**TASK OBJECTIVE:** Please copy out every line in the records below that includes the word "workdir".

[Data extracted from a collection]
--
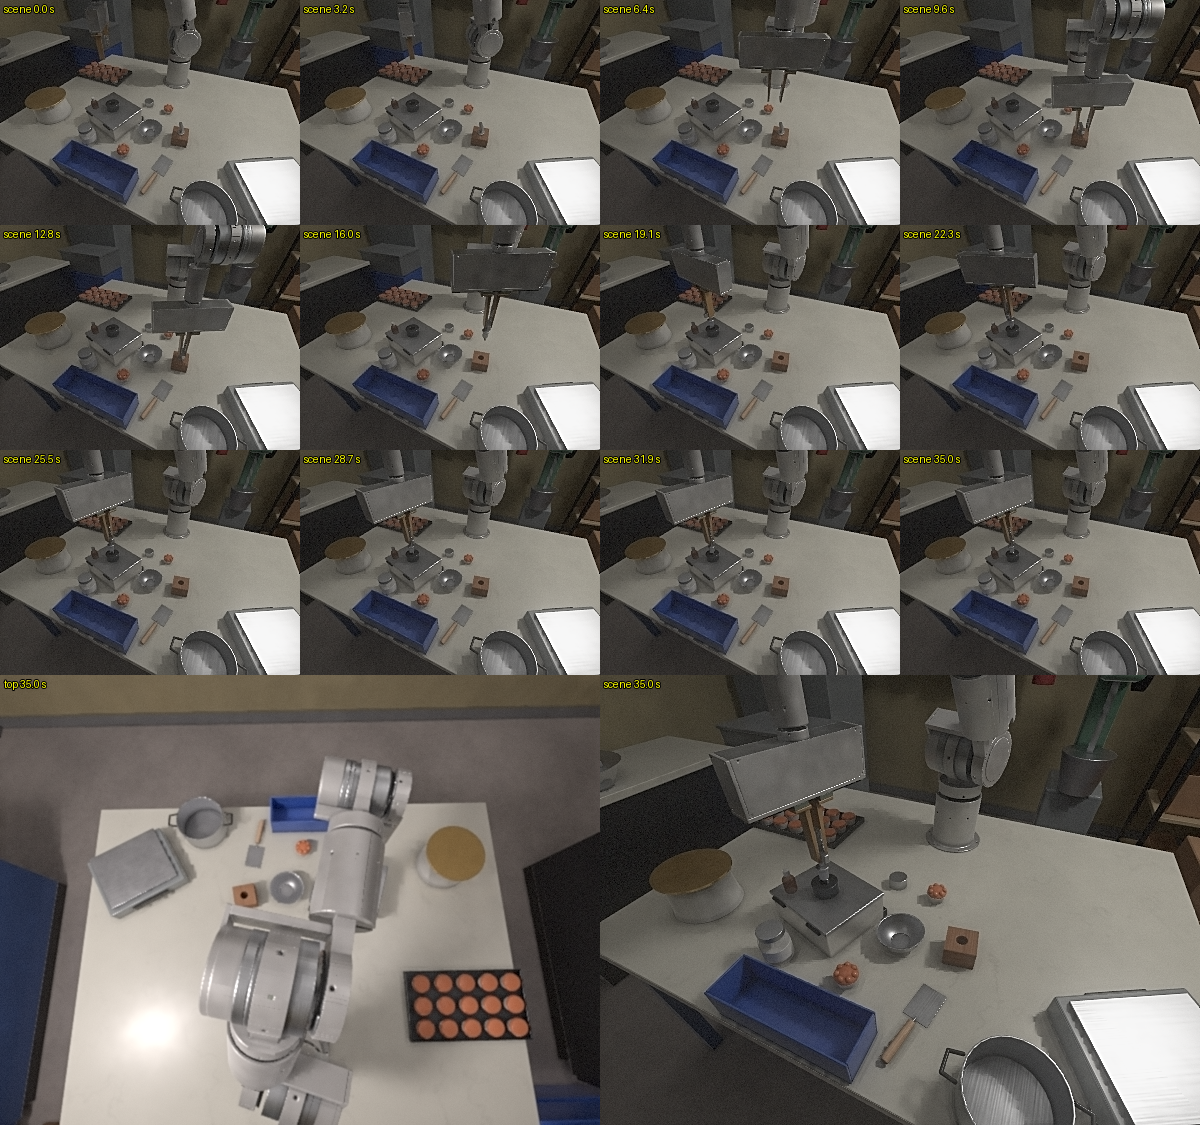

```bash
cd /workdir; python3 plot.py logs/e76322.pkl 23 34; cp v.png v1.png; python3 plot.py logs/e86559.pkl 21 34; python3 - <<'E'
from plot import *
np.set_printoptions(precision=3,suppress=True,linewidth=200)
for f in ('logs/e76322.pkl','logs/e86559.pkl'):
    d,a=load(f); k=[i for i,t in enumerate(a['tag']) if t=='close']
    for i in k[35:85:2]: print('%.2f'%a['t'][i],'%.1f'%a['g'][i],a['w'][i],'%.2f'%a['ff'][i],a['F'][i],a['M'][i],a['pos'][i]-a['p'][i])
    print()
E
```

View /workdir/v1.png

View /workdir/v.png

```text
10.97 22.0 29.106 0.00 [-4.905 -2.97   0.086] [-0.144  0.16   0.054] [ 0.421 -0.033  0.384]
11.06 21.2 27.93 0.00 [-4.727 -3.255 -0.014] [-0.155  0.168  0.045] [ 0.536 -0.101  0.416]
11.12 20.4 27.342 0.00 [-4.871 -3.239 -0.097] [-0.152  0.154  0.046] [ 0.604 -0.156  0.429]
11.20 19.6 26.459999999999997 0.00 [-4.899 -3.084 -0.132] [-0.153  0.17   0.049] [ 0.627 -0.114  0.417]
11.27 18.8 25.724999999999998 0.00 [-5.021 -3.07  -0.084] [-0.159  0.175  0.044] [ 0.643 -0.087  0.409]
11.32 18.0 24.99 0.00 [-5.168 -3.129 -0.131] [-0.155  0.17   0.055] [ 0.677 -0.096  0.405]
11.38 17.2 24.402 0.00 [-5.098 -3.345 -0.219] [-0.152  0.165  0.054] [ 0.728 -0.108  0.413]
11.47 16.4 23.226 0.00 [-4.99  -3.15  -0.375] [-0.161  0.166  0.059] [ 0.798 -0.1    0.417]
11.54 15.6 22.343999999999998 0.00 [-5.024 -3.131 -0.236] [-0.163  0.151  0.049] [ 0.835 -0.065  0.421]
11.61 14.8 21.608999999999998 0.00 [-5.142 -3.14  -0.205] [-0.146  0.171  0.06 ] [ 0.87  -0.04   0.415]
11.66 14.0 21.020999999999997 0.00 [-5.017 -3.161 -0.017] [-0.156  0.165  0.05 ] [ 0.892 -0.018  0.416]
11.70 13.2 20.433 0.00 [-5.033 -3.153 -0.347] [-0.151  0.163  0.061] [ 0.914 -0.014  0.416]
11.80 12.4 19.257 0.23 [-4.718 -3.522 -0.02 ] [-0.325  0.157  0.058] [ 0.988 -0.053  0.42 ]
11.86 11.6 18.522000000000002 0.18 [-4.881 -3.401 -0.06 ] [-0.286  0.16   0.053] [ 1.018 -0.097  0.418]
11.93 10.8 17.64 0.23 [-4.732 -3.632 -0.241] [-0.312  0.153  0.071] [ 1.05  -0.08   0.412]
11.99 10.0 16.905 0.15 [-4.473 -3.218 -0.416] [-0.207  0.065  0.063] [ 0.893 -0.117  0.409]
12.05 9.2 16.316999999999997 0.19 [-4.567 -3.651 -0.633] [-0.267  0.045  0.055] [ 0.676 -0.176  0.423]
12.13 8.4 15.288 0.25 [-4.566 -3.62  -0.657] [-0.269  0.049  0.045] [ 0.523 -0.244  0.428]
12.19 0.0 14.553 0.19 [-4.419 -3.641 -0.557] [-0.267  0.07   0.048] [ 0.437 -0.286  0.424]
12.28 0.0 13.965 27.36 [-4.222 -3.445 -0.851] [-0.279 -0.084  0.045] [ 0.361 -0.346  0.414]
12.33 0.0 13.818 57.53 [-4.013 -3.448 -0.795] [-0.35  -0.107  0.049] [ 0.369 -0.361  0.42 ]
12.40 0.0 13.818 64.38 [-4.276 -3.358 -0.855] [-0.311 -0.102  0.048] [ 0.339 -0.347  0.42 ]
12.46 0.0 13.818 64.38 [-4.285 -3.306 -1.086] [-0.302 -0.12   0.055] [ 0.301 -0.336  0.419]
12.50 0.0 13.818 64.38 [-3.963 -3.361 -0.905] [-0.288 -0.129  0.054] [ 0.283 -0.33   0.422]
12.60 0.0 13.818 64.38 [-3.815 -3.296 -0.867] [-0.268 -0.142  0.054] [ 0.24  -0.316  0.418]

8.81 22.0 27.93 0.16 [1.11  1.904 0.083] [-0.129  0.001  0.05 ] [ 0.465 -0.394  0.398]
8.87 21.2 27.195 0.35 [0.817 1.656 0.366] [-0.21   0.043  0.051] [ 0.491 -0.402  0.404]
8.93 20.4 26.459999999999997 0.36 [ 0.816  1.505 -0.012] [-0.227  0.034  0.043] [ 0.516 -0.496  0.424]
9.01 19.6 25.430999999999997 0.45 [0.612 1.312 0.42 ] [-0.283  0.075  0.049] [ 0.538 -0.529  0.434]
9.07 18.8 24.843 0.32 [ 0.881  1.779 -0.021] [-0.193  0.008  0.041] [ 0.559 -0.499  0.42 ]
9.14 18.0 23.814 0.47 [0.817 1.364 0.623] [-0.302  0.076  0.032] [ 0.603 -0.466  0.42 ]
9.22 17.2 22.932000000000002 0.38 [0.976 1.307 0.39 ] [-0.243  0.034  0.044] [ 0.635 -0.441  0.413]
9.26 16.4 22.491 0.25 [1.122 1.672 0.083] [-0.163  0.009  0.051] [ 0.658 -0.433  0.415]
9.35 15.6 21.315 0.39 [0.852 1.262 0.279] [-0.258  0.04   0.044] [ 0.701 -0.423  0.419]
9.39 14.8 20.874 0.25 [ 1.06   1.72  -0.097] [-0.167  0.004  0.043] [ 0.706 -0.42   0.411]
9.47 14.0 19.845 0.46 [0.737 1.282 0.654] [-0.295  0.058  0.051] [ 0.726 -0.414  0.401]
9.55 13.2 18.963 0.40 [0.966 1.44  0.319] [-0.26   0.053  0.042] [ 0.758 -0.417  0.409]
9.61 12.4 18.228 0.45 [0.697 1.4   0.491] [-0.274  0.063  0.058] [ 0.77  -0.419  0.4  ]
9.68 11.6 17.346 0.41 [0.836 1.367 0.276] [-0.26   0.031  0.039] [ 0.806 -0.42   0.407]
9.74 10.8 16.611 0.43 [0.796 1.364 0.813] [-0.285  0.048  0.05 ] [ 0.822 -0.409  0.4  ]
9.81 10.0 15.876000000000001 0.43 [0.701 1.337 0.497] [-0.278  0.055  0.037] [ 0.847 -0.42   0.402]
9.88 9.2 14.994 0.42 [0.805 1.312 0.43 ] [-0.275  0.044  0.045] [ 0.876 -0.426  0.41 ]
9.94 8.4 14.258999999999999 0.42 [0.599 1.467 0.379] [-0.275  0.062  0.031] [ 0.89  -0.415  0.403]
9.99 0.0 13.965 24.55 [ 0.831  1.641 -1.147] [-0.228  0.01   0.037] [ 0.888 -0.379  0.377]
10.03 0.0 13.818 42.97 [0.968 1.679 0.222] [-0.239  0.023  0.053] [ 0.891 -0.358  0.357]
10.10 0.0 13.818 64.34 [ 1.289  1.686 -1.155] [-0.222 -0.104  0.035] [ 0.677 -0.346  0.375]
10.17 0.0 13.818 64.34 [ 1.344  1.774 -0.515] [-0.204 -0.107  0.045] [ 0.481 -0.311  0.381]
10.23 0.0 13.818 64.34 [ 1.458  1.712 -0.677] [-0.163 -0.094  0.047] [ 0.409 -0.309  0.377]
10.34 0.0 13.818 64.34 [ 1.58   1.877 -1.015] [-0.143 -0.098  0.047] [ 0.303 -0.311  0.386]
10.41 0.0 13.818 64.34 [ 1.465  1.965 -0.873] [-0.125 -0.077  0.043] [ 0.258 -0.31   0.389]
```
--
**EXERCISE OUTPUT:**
cd /workdir; python3 plot.py logs/e76322.pkl 23 34; cp v.png v1.png; python3 plot.py logs/e86559.pkl 21 34; python3 - <<'E'
View /workdir/v1.png
View /workdir/v.png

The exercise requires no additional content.